Господи, как же это, почему? Боумену некогда было искать причин.
Через десять-пятнадцать секунд давление упадет до нуля, и он потеряет
сознание. Но он вдруг вспомнил, что при обсуждении безотказности систем
один из конструкторов корабля сказал ему: "Мы можем создать систему,
гарантированную от случайностей и от глупости, но мы не в силах надежно
защитить ее от злого умысла..."
Прорываясь сквозь вихрь из кабинки, Боумен успел бросить только
один взгляд на Уайтхеда. Он не был уверен... Может быть, ему просто
почудилось, будто по чертам воскового лица пробежала легкая волна
пробуждения и едва дрогнуло одно веко... Но он уже не мог ничего сделать
ни для Уайтхеда, ни для других.
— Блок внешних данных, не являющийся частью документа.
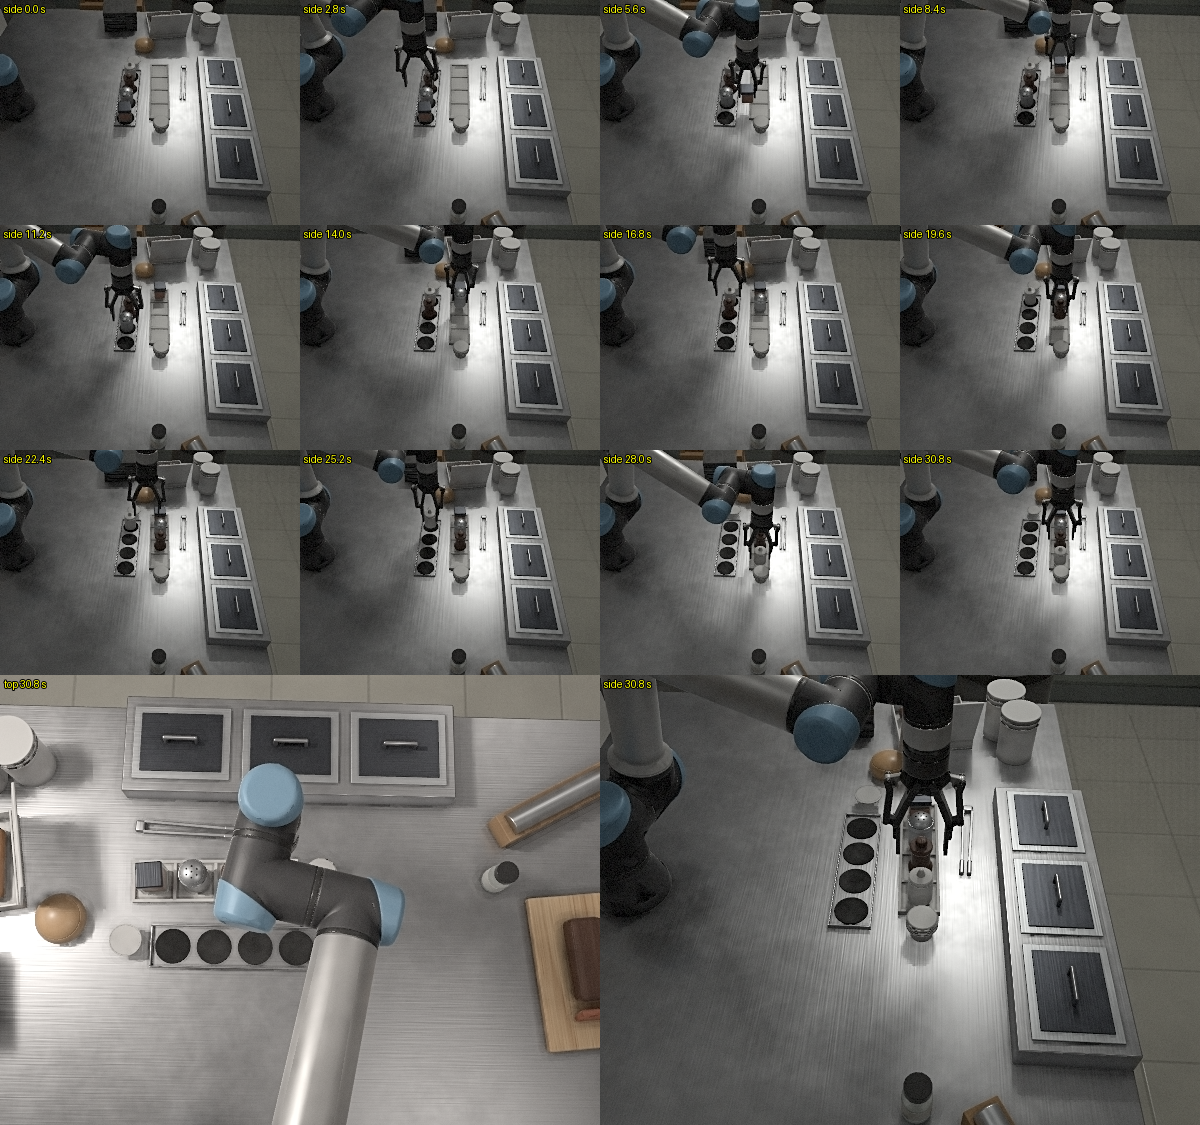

Удастся ли спастись ему самому?
В круто искривленном коридоре карусели бушевал ураган, унося с
собой все, что не было прочно закреплено, - одежду, листы бумаги, банки
с продуктами из кухня, тарелки, ложки... Боумен успел только вобрать
взглядом весь этот хаос, как свет мигнул и погас, и его окружила
чернильная тьма, наполненная свирепым воем.
Но тут же включилось аварийное освещение от аккумуляторов,
озарившее эту бредовую картину призрачным голубоватым сиянием. Боумен и
так нашел бы дорогу в этом до мелочей знакомом, хотя и уродливо
преобразившемся коридоре. И все же свет был избавлением - легче было
увертываться от наиболее опасных предметов, несомых ураганом.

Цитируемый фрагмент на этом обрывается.